Antagonism between genes driving differentiation to different fates has been repeatedly established; often, enforced expression of a differentiated phenotype, whether by specific misexpression of a gene, or fusion of cells with different phenotypes, also leads to repression of the previous phenotype (repression of alternative fates has been proposed to be an essential mechanism of differentiation, reviewed by Cory, 1999). The idea of competition is reinforced by dose-dependency effects, shown for example by comparison of heterozygous and homozygous mutants, heterokaryon studies, or knock-down mutations (Weintraub, 1993, McDevitt et al., 1997, reviewed by Orkin, 2000; Crittenden et al., 2002), by monoallelic expression of a gene such as Pax5 (Nutt et al., 1999), and by dosage effects of interacting bHLH proteins (Zhuang et al., 1996). These effects argue that boolean models, in which a specific master gene would be turned on, initiate transcription of cell-type specific genes, and repress all other fates, are insufficient.
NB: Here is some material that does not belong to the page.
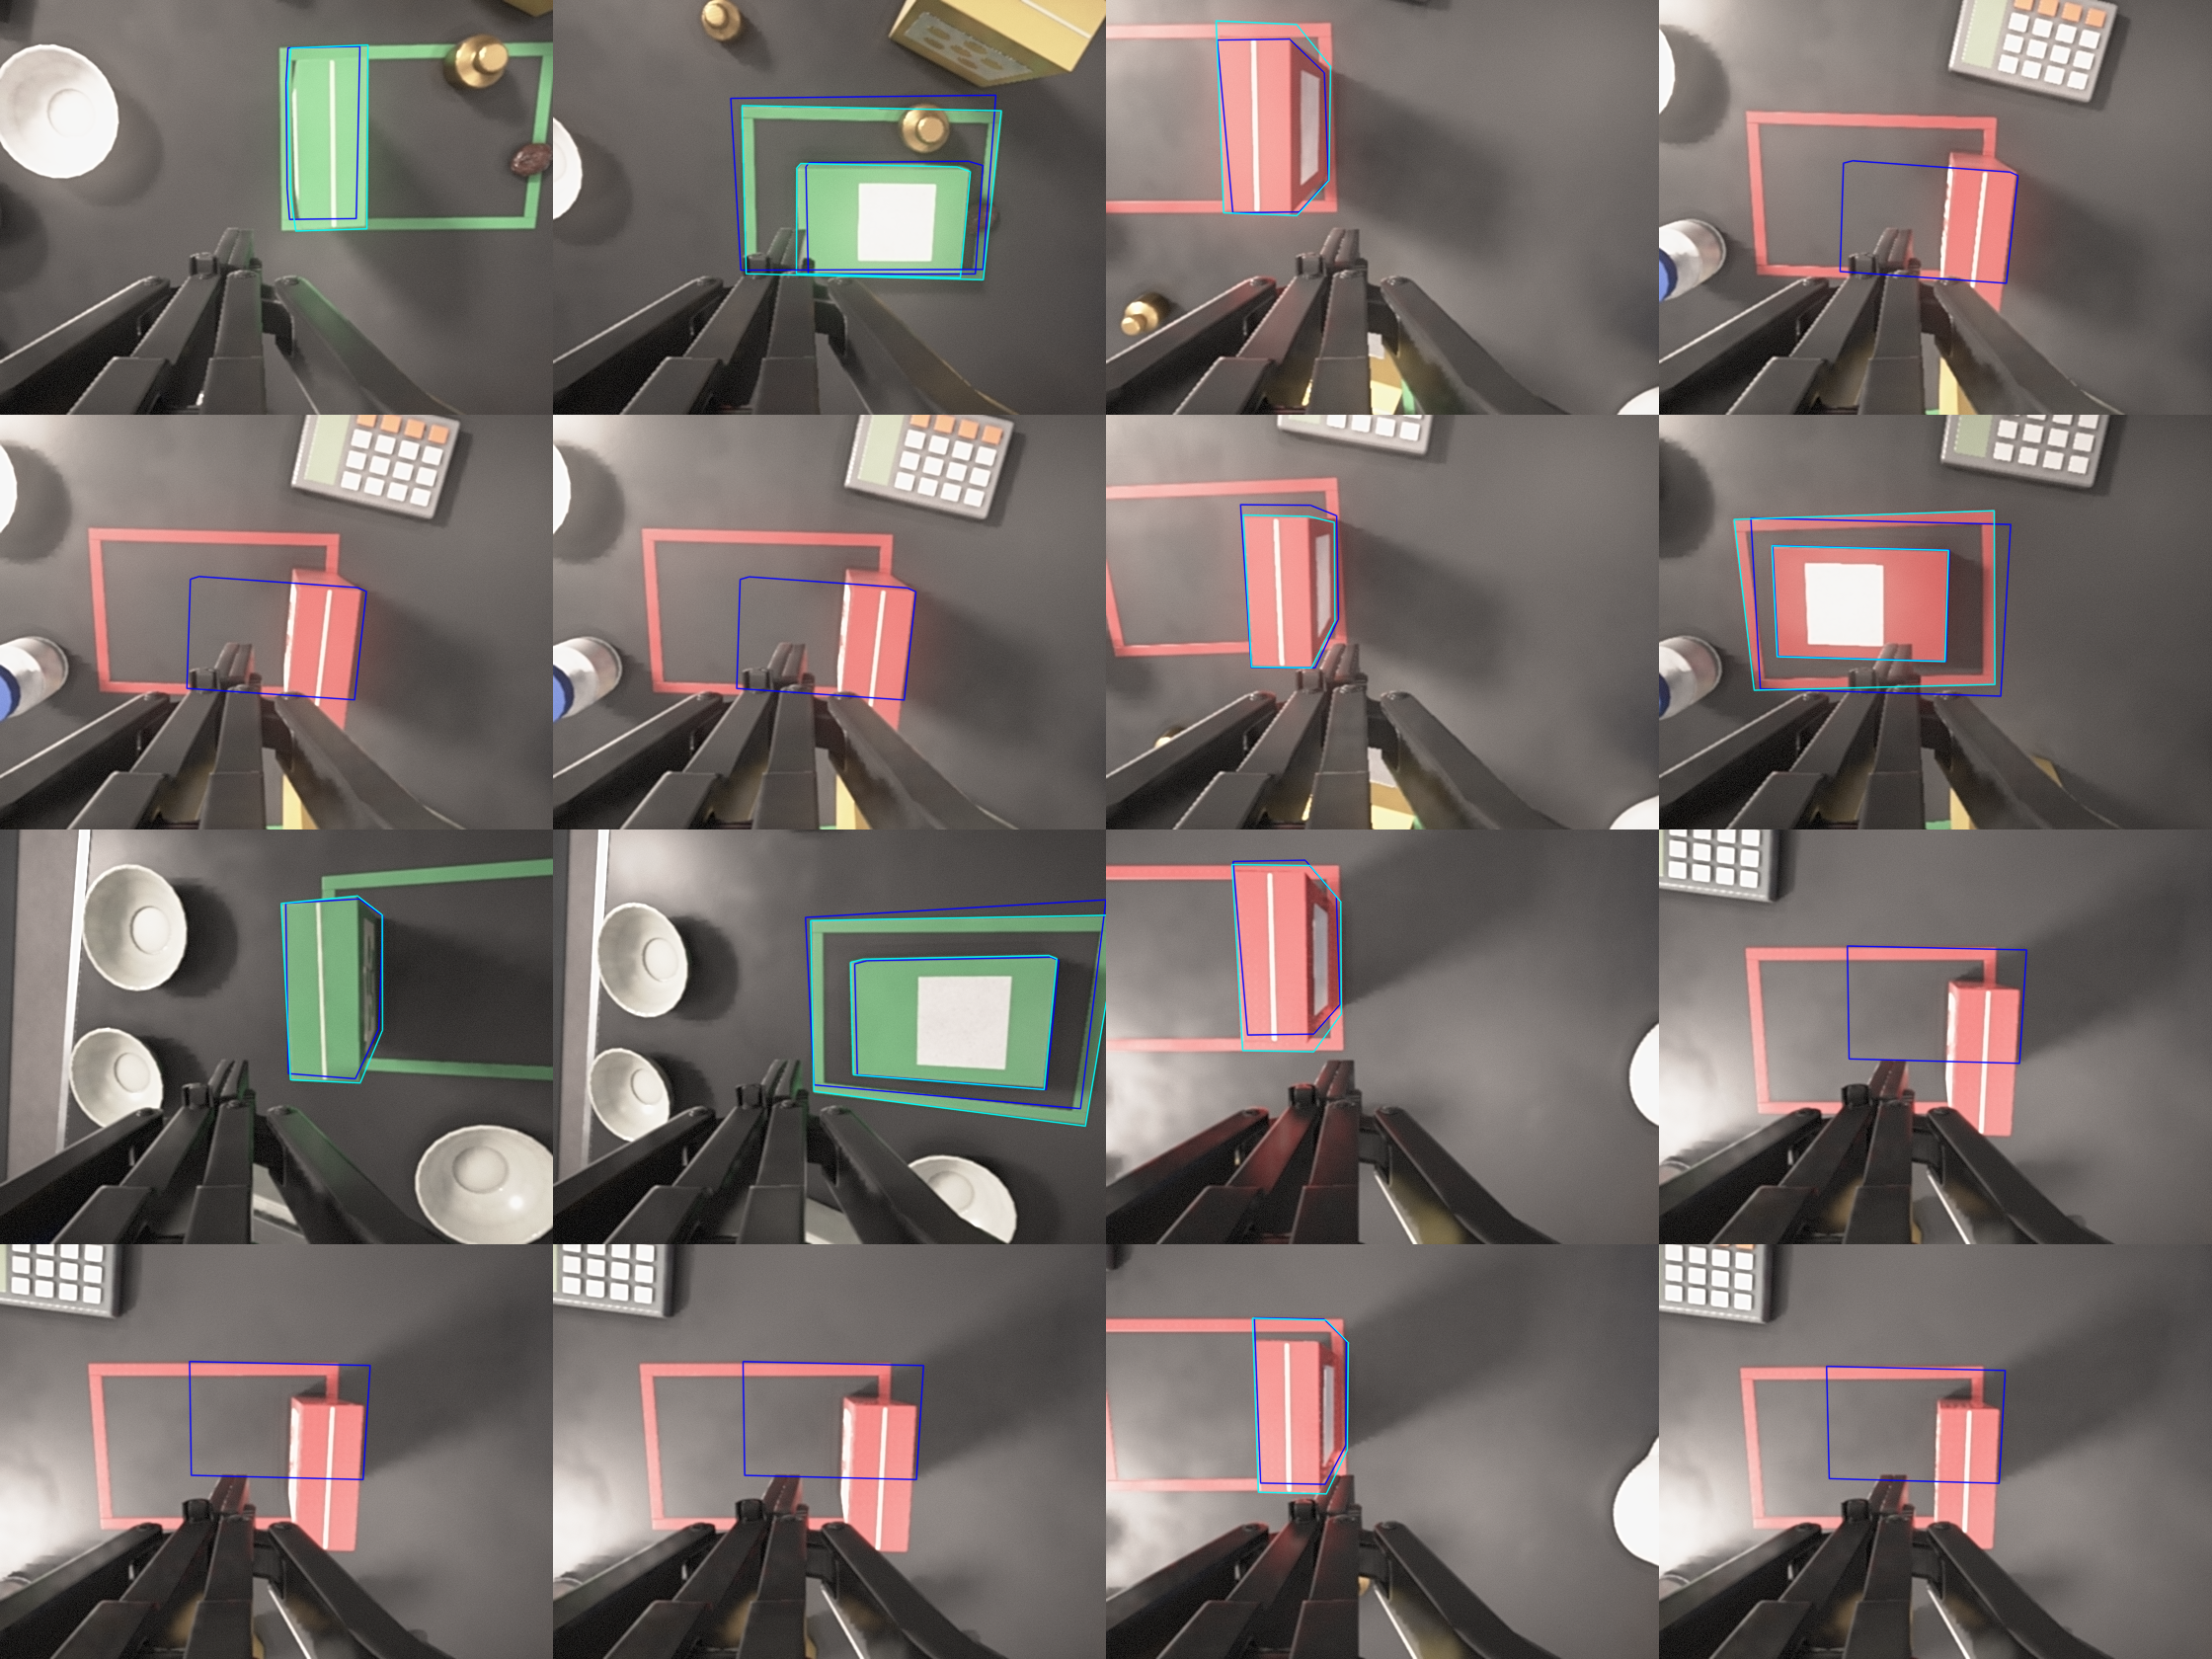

Competition between cell-fate determining factors has also been documented at the molecular level, for example in the case of neurogenesis, where bHLH proteins play a major role in specifying neural subtypes (Chien et al., 1996, Brunet and Ghysen, 1999). Gowan et al. (2001) have identified a network of 3 cross-repressive bHLH proteins (although not all possible cross-repressions have been characterised). Briscoe et al. (2000) have also shown that a cross-repressive gene network reads out the Shh gradient in the neural tube. Two sets of two cross-repressing genes have been identified, with a possibility that there is a larger, totally cross-repressive network (all the possible interactions do not seem to have been assessed yet). The competition can also happen by physical interaction between the factors, rather than by cross-repression of transcription: in hematopoeisis, GATA-1, which drives erythroid and megakaryocytic differentiation (Visvader et al., 1992, Iwasaki et al., 2003, Kulessa et al., 1995), and PU-1, a transcription factor essential for the expression of myleoid-specific genes (reviewed by Zhang et al., 1996), as well as B-cell specific genes (Chen et al., 1996), suppress each other's activity by physical interaction (Rekhtman et al., 1999, Nerlov et al., 2000, Zhang et al., 1999). This seems to be a general phenomenon in hematopoiesis (Hu et al., 1997, reviewed by Enver and Greaves, 1998, Cross and Enver, 1997).
In addition to repressing other genes, cell-fate determining factors often enhance their own expression; it has been proposed that this is a common property of "master switches" (Rothenberg et al., 1999).